In Russia, income from crypto investments and cryptocurrency sales must be declared if a profit was made at the end of the year. However, few people do this.
What exactly should be taxed
It is necessary to report to the tax authorities about the profit when cryptocurrency is sold for rubles and other fiat currency. Declare income from mining at the moment of receiving coins on the wallet.
The tax is paid not on the entire amount of the sale, but on the difference between the income from the sale and the documented expenses for obtaining the asset. Cryptocurrency lawyer Denis Mayasov describes typical situations:
• Bought crypto for rubles - there is no tax (this is the formation of expenses/cost).
• Sold crypto for rubles - tax on the final result (income minus documented expenses).
• Received crypto from mining - income occurs on the date when the right to dispose of coins appeared, at the market quotation.
• Exchanged BTC for USDT / ETH for BTC — that is, one asset was used to purchase another; the tax is calculated based on the "sold/given" asset.
The sale of one cryptocurrency for another, or an exchange, should not be subject to taxation, according to Ignat Likhunov from Cartesius.
"However, due to the lack of official clarification, this transaction may carry tax risks, as there is a procedure for declaring the acquired assets," explains the Bits.media expert.
Denis Mayasov lists the following documents that can be used to confirm transactions and that should be submitted to the tax authorities in case of property disputes:
• Sales contracts/invoices/acts (if available);
• Exchange/wallet statements (transaction history);
• Bank statements for deposits/withdrawals;
• Calculation of the tax base (table: date, asset, quantity, price, income, expense, total).
• When to pay the tax
• The declaration for the previous year in the form of 3-NDFL must be submitted by April 30 of this year (online), and the tax must be paid by July 15.

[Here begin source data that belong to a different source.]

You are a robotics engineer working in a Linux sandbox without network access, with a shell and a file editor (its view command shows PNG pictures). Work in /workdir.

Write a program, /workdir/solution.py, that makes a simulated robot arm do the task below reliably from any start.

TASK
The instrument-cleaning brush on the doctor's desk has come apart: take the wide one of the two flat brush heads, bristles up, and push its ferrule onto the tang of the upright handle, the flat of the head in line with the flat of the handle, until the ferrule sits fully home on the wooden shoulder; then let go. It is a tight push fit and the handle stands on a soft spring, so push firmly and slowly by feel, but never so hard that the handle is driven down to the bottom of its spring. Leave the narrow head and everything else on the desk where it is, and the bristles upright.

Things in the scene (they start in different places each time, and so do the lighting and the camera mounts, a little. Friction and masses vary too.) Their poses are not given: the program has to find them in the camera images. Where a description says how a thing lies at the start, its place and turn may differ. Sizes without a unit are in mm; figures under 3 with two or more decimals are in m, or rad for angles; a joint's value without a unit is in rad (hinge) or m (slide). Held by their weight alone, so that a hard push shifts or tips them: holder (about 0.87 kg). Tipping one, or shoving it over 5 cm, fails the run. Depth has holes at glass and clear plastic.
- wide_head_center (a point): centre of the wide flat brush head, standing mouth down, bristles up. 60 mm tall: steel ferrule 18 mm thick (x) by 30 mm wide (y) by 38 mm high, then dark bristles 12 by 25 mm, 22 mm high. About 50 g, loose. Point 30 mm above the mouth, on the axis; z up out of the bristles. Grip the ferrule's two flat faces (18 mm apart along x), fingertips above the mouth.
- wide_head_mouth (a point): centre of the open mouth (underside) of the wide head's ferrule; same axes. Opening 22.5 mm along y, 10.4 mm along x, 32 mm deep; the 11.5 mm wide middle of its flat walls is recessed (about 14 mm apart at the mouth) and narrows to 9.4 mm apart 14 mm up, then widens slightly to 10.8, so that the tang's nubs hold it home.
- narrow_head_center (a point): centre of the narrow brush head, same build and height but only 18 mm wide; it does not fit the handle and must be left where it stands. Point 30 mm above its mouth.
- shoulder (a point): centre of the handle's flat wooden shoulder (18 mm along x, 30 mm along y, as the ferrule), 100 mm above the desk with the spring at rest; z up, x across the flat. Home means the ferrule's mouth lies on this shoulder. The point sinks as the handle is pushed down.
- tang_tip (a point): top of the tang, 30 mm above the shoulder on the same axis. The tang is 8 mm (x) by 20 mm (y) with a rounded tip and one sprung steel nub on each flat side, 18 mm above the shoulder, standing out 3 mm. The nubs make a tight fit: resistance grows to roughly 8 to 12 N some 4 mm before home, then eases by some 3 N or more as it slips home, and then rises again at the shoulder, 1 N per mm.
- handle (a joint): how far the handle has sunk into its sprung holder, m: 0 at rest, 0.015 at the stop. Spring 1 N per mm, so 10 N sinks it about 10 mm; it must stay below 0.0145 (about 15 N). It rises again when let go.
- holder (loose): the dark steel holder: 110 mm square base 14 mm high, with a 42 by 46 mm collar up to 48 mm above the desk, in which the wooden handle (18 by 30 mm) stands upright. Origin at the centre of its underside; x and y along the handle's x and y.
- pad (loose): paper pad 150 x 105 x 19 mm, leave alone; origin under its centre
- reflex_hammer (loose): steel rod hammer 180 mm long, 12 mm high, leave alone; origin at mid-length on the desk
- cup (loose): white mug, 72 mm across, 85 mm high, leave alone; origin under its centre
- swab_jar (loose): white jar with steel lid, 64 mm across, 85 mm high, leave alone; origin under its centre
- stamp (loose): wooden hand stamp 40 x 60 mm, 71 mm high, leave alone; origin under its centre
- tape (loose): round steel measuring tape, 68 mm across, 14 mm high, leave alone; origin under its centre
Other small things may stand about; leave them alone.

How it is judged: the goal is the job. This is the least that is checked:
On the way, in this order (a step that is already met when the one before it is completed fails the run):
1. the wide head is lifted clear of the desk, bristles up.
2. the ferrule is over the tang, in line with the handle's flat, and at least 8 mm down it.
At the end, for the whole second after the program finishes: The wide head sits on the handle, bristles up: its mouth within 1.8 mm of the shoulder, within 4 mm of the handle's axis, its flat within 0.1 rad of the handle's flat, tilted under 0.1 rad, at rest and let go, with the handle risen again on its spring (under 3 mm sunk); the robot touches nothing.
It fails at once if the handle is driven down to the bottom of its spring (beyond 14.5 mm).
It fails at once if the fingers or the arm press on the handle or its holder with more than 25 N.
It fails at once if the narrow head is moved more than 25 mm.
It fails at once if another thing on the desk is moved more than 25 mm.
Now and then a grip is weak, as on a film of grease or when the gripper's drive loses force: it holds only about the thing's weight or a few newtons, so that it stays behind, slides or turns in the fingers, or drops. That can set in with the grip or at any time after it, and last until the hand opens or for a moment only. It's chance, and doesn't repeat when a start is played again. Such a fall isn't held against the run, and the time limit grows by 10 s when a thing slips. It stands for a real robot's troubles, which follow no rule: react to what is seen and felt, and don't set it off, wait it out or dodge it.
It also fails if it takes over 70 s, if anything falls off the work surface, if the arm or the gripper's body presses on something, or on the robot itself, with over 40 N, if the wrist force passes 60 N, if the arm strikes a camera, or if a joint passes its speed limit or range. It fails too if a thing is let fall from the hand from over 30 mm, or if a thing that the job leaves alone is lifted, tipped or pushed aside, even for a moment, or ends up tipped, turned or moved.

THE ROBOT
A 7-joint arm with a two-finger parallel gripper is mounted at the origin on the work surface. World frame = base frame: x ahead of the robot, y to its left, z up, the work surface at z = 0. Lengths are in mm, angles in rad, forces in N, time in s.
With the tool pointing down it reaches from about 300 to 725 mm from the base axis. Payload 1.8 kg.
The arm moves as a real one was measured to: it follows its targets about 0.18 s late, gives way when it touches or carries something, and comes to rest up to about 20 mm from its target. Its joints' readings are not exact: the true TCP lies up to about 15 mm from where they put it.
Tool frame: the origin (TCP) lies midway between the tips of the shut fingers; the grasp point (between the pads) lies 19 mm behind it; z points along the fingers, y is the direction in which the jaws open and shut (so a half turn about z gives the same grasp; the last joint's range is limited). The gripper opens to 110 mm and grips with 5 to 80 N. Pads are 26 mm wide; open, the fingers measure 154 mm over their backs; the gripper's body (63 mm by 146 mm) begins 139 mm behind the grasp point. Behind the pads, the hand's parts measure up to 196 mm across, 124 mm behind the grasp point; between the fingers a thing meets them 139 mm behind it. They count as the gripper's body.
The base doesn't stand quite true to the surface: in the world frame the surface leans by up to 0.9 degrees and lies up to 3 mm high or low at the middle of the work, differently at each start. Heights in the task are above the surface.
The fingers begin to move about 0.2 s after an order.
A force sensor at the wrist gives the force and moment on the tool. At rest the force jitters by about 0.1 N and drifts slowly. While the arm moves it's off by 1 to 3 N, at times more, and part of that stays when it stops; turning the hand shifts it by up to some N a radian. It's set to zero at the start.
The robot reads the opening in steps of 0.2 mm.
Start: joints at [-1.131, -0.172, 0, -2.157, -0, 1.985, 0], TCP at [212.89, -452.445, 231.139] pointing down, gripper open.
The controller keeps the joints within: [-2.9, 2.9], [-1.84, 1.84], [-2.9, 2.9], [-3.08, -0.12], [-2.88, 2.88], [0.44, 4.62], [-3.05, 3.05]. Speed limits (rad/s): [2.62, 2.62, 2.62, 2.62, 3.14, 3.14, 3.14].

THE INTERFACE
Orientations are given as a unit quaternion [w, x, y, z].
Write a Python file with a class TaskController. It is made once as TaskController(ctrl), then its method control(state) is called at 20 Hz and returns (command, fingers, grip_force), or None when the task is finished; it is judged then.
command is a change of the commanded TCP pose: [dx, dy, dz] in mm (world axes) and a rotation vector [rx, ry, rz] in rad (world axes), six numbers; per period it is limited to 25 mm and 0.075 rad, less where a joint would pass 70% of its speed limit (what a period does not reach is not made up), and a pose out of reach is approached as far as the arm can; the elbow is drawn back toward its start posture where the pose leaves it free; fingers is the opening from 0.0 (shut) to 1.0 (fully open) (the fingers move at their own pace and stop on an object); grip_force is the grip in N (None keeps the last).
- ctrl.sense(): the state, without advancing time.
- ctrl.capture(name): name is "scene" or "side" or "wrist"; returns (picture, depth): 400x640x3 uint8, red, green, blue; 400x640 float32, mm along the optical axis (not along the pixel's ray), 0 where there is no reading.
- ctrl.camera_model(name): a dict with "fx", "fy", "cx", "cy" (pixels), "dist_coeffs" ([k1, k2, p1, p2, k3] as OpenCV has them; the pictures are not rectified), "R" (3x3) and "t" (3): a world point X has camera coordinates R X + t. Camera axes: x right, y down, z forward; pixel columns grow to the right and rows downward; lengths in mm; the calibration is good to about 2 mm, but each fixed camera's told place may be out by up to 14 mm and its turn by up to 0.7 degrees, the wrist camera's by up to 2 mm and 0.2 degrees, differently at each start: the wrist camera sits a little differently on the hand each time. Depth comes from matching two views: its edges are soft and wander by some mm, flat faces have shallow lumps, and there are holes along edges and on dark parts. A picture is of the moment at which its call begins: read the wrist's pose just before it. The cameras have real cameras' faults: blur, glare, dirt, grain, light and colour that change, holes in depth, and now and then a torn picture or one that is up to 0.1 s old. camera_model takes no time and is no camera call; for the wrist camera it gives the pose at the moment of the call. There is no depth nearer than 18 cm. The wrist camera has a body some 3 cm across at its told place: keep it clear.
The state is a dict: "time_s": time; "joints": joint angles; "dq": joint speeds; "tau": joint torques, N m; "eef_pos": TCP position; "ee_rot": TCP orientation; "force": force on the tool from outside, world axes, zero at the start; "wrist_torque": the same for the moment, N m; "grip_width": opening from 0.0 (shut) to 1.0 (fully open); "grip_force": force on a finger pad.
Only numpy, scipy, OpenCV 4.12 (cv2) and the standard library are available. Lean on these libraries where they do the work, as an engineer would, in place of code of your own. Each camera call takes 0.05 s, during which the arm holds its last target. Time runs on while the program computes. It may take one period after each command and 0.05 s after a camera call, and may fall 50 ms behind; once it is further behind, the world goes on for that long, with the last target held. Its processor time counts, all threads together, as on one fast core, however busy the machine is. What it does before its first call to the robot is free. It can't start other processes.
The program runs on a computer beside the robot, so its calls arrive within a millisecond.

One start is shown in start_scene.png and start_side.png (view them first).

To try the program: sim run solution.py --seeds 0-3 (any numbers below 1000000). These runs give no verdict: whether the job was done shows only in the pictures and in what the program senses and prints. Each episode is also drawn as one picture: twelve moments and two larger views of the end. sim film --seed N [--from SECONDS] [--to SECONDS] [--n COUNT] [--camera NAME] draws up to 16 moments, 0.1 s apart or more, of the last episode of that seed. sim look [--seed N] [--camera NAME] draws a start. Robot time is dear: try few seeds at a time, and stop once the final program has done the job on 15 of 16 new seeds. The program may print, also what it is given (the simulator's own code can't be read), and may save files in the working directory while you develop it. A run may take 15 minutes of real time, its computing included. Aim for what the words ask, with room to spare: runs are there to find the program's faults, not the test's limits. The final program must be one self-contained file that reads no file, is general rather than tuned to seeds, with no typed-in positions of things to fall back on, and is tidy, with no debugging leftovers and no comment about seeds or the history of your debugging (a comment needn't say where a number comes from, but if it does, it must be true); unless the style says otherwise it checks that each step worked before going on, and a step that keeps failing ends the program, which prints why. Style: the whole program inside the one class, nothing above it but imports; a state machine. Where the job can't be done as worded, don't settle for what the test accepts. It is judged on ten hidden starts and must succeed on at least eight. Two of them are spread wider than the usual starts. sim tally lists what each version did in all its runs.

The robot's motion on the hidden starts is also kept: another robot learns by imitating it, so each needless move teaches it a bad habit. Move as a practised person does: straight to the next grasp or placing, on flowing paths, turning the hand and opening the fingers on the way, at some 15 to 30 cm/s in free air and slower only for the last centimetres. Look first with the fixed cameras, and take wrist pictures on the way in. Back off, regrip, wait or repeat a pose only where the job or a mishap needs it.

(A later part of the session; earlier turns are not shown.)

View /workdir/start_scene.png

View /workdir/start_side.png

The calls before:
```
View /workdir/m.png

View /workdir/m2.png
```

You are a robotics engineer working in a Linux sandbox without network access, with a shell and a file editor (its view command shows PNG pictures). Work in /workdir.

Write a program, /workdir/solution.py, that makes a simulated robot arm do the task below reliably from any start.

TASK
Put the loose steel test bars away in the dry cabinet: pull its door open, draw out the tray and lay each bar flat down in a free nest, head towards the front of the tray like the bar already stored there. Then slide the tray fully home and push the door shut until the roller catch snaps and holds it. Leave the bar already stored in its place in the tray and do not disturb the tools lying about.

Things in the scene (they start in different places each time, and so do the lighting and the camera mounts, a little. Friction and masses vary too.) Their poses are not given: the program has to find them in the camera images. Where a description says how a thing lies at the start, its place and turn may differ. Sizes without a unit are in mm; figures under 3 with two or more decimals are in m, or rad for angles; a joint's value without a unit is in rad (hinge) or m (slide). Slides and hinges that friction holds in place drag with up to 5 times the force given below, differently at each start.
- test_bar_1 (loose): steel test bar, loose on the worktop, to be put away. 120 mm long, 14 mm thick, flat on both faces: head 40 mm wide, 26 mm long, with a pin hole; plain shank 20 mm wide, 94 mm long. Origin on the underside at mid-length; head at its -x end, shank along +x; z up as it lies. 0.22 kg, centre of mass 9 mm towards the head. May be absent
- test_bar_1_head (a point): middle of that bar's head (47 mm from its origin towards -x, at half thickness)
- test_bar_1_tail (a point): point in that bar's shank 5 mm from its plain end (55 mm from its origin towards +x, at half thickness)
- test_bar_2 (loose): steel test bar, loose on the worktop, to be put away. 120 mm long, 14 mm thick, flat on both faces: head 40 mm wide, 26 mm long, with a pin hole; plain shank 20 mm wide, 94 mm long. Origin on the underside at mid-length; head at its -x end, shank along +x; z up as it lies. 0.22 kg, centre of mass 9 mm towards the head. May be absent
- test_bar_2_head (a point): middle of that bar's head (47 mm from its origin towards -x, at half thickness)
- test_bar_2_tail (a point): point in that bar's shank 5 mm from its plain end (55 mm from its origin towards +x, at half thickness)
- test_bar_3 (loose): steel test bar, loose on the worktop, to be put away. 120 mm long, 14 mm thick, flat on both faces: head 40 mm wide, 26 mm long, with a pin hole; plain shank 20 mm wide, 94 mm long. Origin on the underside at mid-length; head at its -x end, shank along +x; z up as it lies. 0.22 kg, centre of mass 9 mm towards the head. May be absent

• For the income from the sale, a special scale is applied: 13% from the amount up to 2.4 million rubles per year and 15% from the excess. Income from mining is subject to a progressive scale, from 13% to 22%.
• If you do not declare income and do not pay tax, you can receive a fine of 40% of the amount of unpaid tax due, warns Andrey Tugarin, founder of GMT Legal law firm.
• "I earned money in cryptocurrency, sold it, received a ruble, declared income, paid 13-15%. It is possible to reduce the tax base by proving the costs incurred to purchase cryptocurrencies," the lawyer adds.
• The Crypto Declaration Dispute
• This year, the Constitutional Court of Russia was forced to provide clarifications on whether a cryptocurrency owner has the right to treat their cryptocurrency as property if they have not declared it to the tax authorities. The Constitutional Court ruled that they do have the right, as cryptocurrency is considered property, and the right to own and protect property is enshrined in the Constitution.
• However, the constitutional judges left a note in the margins of their decision, stating that Russian lawmakers should amend the current regulations. Among the readers of Bits.media, there was even a question: what if this means that the authorities want to force all cryptocurrency holders, not just miners, to declare their digital assets?
• Lawyer Denis Mayasov clarifies: it is important to distinguish between declaring income and "declaring ownership." With declaring income, it is clear: if you sell cryptocurrency with a profit, you must declare the profit and pay taxes. However, the Constitutional Court has intervened in a situation where miners and "cryptocurrency infrastructure operators" are required by law to notify the tax authorities about the cryptocurrency in their wallets, but not individuals.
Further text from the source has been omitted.